Chaque ville cananéenne construisait son sanctuaire en l’honneur de Baal, patron de la localité. On nommait des prêtres, chargés de diriger le culte dans ce sanctuaire et dans les nombreuses chapelles, élevées sur les hauteurs avoisinantes, connues sous le nom de “ hauts lieux ”. (II Rois 12:3.) Une image de leur dieu El ou Baal devait se trouver dans la chapelle, image que les adorateurs voyaient à peine, tandis qu’à l’extérieur, près de l’autel, se dressait une colonne de pierre, la matstsévah, symbole phallique du dieu. De plus, il devait y avoir un pieu sacré en bois qui représentait la déesse Ashérah, considérée comme la femme de “ el ”. Dans ces sanctuaires, on présentait des sacrifices d’offrande et de communion. Même des sacrifices humains étaient offerts sur ces autels (Ps. 106:37, 38). Là aussi, on adorait la déesse de la fertilité, Astarté, femme de Baal, en se prostituant dans le temple. Les assistants, hommes et femmes, chargés de ce service dans ces temples, étaient appelés qedêshîm et qedêshôth, ce qui signifiait “ personnes consacrées ”.7
Jéhovah, le Dieu d’Israël, mit les Israélites en garde contre l’adoration de Baal, et c’est pourquoi Il leur ordonna de la supprimer du pays dans lequel ils allaient entrer (Deut. 7:5, 6). Avant même qu’ils entrent en possession de la Terre promise, Satan induisit nombre d’entre eux à succomber aux relations sexuelles, pratiquées selon le culte de Baal, et à commettre même la fornication physique (Nomb. 25:2, 3 ; I Cor. 10:8). Plus tard, les Israélites tombèrent dans le piège des compromis avec le baalisme. Satan réussit à leur faire croire qu’ils pouvaient continuer à reconnaître Jéhovah comme leur Dieu national, et être “ réalistes ”, en prêtant à la fois une certaine attention aux forces matérielles qui font pousser les récoltes et rendent prolifères les troupeaux.
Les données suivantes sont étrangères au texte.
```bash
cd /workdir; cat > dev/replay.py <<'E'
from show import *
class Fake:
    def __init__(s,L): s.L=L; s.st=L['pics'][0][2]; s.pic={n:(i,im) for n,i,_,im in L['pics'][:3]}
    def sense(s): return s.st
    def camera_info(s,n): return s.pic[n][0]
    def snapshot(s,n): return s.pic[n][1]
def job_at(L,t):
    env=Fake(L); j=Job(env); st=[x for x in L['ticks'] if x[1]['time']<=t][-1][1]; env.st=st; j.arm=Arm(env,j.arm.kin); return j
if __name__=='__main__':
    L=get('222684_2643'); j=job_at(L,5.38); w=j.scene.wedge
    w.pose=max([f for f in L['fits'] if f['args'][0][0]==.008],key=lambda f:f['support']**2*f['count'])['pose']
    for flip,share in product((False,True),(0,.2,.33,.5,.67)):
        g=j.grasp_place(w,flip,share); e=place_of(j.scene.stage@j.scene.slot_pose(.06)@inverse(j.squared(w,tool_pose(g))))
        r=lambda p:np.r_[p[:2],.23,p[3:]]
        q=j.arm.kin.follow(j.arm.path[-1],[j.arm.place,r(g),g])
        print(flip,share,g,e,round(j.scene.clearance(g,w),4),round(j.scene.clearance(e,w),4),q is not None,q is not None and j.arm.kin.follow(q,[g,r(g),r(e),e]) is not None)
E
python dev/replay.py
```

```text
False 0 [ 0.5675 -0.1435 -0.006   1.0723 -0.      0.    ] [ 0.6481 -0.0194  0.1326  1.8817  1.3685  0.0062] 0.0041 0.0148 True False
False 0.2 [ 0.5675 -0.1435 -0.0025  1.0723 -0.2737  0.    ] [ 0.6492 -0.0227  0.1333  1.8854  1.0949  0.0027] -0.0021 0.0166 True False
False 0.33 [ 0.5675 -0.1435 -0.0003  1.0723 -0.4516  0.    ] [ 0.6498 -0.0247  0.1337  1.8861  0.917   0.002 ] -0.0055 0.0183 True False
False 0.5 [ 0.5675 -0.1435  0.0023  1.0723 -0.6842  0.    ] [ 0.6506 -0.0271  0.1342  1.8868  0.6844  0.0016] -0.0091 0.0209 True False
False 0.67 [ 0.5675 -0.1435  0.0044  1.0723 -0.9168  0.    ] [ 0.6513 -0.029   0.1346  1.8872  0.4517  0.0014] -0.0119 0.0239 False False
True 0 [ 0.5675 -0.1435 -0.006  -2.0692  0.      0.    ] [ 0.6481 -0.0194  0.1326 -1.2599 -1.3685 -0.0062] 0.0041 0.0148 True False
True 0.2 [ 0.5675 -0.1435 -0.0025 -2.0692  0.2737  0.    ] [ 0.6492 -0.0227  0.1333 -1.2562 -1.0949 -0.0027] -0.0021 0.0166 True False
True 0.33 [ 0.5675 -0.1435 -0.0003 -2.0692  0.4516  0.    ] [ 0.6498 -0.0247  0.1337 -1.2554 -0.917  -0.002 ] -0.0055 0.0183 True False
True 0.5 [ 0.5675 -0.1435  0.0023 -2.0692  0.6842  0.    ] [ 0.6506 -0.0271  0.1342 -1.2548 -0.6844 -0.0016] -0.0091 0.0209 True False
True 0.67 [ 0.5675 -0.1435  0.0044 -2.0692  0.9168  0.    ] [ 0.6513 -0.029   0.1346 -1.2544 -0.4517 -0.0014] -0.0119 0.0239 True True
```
La triste expérience d’Israël, qui succomba au baalisme matérialiste, se reproduit aujourd’hui, à l’échelle mondiale, chez tous ceux qui prétendent servir le Dieu très-haut. C’est pourquoi les paroles de Jésus-Christ restent pleinement valables : “ Nul ne peut servir deux maîtres. ” (Mat. 6:24). De nos jours, les sectes religieuses de la chrétienté ne peuvent non plus servir le vrai Dieu du ciel et adorer Baal en même temps.
RÉFÉRENCES
1 II Rois 10:20-27 ; voyez You May Survive Armageddon into God’s New World, p. 277-279.
2 Light from the Ancient Past, 1946, par J. Finegan, p. 146-148.
3 Ancient Religions, 1950, par V. Ferm, chapitre sur La religion des Cananéens, par Theodor H. Gaster, p. 135-136.
4 Biblical Archaeology, 1957, par G. E. Wright, p. 105-111.
5 Juges 3:3 ; Nomb. 32:38 ; 33:7 ; II Sam. 13:23.
6 Ancient Religions, page 119.
7 Man’s Religions, 1949, par J. B. Noss, p. 493, 495.